From Polygraphs to Predictive Analytics
The big question is whether things will be different this time. The tools for collecting and processing data have improved immensely since Forrester’s time. And so far it seems that most implementations of big data are focusing on solving one particular problem, rather than trying to model the entire world.
Still, I suspect there will be many failures and that many of these failures will not be acknowledged. One of my predictions for 2011 was that predictive analytics (which as Revolution Analytics CEO and SPSS co-creator Norman H. Nie says, is actually just a new name for statistical modeling) would be applied to more and more areas, even if it doesn’t work.
For example, earlier this year Nature reported that the U.S. Department of Homeland Security is testing a system for detecting terrorists at airports called Future Attribute Screening Technology. The journal reported “Like a lie detector, FAST measures a variety of physiological indicators, ranging from heart rate to the steadiness of a person’s gaze, to judge a subject’s state of mind.”
The downside is that polygraphs have never been proven accurate, and I’m doubtful that this technology will be able to accurately predict individual humans’ behavior. I consider myself a determinist, but I think the actual ability to predict every possible outcome of human behavior is far beyond our abilities.
Last year Jonah Lehrer wrote about a phenomena called the “decline effect” – the tendency for support for scientific claims to decrease as experiments are repeated. In particular, behavioral science seems to be greatly affected by the decline effect. Part of this is due to publication bias, but according to Lehrer a big part of the problem is sheer randomness (see also this follow-up).

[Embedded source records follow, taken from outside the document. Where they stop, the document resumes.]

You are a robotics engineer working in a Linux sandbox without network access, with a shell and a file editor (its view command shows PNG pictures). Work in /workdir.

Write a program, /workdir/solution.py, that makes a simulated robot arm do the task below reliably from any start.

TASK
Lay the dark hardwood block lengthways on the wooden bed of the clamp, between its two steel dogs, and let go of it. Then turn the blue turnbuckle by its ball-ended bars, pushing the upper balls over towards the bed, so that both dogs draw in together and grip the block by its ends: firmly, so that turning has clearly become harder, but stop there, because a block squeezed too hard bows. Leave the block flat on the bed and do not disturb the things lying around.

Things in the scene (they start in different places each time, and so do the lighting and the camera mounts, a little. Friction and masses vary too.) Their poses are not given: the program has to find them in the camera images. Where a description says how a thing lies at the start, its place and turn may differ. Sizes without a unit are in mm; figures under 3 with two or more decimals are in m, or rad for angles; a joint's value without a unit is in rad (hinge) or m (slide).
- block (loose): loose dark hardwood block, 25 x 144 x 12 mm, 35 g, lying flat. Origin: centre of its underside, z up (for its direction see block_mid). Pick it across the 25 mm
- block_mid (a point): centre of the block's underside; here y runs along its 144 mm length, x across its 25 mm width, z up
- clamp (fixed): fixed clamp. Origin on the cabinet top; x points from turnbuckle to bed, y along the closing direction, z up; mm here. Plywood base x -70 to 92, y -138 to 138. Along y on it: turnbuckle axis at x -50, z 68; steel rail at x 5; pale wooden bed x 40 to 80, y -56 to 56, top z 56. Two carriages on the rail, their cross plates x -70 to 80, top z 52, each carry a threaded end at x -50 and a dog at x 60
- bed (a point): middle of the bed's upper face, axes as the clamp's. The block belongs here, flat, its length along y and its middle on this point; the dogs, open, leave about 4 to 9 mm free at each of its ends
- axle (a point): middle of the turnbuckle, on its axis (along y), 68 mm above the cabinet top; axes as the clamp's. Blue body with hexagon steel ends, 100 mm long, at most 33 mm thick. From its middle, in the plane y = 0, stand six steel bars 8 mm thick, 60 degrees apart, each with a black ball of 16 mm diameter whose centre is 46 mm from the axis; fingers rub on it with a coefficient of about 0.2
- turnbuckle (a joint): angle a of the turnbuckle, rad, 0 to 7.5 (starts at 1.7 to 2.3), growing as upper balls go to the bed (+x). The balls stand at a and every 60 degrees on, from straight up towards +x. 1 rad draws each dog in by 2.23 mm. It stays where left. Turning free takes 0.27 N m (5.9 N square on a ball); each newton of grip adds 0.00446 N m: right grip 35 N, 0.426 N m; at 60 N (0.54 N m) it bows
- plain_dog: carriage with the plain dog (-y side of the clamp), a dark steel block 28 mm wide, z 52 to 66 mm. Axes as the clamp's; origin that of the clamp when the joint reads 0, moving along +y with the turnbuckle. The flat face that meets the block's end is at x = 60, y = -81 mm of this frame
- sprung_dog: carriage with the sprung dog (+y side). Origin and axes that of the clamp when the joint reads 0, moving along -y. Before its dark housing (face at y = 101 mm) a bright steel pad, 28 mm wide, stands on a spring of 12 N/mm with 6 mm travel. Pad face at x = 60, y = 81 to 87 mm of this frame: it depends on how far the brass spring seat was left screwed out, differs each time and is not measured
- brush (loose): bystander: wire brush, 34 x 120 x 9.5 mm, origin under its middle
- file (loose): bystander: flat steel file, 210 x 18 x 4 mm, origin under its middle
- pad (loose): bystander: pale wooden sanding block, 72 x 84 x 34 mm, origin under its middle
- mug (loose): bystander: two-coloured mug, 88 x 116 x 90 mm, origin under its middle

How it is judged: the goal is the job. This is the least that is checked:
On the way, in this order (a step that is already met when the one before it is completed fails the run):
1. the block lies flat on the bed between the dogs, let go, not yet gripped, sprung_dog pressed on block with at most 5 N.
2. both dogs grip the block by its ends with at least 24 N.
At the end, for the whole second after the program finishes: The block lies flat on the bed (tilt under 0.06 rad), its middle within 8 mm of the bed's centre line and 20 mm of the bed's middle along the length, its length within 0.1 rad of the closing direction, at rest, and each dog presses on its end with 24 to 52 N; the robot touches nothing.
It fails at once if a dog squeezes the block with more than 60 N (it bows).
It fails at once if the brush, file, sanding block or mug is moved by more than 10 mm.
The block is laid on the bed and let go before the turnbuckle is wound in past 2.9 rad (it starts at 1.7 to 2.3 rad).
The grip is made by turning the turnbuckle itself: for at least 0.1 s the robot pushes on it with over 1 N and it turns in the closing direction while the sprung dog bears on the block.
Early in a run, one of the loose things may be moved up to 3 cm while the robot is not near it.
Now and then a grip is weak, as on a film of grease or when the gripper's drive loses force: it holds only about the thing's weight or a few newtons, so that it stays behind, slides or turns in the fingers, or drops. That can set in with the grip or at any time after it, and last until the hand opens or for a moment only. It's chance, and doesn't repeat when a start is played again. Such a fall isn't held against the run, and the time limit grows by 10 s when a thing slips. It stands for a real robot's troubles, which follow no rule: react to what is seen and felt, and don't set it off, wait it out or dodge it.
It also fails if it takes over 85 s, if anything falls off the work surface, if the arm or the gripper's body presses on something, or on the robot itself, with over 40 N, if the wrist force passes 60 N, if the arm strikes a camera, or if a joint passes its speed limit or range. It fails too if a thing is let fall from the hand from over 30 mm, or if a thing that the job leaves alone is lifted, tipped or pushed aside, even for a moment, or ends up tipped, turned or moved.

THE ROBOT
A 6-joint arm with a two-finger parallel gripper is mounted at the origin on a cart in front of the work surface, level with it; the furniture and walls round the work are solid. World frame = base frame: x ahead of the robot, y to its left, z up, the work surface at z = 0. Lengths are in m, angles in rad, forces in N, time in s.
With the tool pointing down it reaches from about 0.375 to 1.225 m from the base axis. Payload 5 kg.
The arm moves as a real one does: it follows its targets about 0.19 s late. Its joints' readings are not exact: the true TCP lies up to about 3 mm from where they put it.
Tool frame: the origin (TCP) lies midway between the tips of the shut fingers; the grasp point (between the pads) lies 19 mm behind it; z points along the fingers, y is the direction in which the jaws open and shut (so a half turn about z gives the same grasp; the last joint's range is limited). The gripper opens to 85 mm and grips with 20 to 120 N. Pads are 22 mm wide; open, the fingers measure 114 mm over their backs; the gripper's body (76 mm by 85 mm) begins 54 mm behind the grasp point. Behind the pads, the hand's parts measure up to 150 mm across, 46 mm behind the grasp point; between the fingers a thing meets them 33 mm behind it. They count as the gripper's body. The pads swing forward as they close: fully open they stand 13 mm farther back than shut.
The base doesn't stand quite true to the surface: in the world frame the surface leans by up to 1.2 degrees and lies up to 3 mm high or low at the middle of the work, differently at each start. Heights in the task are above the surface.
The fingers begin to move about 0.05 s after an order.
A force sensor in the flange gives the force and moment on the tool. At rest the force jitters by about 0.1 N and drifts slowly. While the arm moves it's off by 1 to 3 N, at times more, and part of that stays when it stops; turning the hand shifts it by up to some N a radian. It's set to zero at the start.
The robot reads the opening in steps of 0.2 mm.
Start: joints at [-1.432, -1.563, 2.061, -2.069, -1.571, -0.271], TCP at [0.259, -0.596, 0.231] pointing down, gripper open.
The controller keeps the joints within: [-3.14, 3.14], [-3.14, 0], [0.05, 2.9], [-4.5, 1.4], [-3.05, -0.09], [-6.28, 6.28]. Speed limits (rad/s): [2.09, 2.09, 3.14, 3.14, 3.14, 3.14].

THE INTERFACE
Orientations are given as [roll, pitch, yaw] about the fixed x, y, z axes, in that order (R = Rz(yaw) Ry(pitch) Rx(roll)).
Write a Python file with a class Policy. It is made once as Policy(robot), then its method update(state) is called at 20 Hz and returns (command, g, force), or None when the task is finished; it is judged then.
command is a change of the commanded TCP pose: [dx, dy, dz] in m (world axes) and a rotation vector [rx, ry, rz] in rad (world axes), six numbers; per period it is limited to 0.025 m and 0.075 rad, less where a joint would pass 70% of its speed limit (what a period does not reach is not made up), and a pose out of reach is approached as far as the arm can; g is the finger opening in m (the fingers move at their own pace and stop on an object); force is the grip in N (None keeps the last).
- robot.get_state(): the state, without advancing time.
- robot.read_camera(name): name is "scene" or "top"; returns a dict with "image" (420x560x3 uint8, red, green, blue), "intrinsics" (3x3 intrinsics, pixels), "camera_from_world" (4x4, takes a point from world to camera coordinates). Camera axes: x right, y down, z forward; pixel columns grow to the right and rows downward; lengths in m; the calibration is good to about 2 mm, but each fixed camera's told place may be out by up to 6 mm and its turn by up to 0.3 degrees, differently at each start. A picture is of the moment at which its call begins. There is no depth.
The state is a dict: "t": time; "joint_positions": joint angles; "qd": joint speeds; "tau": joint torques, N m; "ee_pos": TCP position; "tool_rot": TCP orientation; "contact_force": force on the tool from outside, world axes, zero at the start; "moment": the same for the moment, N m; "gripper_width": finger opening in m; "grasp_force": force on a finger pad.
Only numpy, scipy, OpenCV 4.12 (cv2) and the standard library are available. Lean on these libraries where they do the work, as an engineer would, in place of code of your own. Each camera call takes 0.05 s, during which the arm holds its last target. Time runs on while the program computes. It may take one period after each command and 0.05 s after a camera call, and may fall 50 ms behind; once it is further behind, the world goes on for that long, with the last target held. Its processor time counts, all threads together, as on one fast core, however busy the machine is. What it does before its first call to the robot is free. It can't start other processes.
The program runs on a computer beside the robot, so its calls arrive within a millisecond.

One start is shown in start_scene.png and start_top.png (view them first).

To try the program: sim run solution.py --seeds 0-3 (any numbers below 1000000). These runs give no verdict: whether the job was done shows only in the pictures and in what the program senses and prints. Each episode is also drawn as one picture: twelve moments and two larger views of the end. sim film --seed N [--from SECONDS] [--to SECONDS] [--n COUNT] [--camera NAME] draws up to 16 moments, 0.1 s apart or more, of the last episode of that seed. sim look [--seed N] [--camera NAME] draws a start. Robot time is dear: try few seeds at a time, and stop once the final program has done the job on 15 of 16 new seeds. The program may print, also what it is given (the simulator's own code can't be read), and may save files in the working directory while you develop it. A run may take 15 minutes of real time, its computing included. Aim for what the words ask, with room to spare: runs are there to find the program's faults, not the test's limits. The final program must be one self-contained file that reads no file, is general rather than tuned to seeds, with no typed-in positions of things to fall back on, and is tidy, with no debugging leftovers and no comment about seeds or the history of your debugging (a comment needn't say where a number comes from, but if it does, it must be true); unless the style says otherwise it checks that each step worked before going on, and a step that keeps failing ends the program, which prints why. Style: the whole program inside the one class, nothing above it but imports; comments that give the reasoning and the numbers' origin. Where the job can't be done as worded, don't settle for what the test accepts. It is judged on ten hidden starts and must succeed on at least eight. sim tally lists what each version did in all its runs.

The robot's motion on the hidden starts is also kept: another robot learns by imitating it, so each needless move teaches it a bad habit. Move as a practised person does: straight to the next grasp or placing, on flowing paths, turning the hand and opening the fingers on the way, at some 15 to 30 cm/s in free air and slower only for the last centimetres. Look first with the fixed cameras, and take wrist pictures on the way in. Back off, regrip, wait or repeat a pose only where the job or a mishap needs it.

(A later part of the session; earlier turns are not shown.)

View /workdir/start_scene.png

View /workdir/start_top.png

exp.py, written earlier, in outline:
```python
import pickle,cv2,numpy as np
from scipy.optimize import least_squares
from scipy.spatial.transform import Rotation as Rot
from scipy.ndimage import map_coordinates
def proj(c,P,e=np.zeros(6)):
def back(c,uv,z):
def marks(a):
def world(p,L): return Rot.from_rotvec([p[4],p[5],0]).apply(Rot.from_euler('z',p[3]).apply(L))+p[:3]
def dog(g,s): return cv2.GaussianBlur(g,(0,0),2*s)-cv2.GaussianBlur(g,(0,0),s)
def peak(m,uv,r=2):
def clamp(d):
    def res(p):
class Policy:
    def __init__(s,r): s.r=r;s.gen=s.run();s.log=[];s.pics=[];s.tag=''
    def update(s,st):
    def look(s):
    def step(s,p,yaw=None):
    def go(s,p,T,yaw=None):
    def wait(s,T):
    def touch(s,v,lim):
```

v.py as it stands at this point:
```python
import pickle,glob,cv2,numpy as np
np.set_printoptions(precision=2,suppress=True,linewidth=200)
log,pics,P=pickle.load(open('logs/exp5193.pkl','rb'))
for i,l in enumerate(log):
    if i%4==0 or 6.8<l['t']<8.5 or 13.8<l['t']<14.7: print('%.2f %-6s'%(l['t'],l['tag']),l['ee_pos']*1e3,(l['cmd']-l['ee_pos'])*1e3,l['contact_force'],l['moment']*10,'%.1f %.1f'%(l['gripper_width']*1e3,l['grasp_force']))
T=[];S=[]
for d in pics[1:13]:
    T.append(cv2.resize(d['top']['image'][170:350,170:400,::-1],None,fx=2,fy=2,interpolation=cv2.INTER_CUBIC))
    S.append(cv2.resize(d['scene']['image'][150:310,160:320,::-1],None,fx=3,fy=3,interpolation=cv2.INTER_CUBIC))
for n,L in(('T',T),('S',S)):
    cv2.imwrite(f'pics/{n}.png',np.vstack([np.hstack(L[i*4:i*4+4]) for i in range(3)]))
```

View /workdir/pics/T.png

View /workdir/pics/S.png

Human behavior is extremely messy and hard to model. In some cases, that might be fine. If a “other products you might like” widget or targeted advertising system mostly shows users stuff they don’t want, it’s okay as long as it gets it right enough to boost sales. Trying to predict and prevent terrorism, without unduly targeting innocents, is much more difficult.
This Ad’s For You
Companies like Hunch and OK Cupid are learning a lot of interesting stuff by analyzing data – but how useful is it? Even if we could assume beyond a shadow of a doubt that 60% of people who like beer are willing to have sex on a first date, you’re always going to have the exceptions.
And even in the case of advertising, I’m still not sure we’re going to get to a point that all the money being spent on finding ways to turn big data into advertising dollars is going to turn out to be a good investment. It’s worked out well for Google, but it hasn’t for virtually any other company. For all the data Facebook supposedly has on us, Facebook ads are less effective than banner ads.
Then there’s the question of what to actually do with all that data. Last year we asked what you would do with the massive data sets generated by persistent surveillance. We mostly got crickets.
So no, not only will big data not “save us all” – it won’t even save all our businesses. That doesn’t mean it’s not relevant – it doesn’t even mean that the ability to cope with massive data sets isn’t the most significant technological development of the past decade. But it would be unwise to put too much faith in our ability to crunch numbers.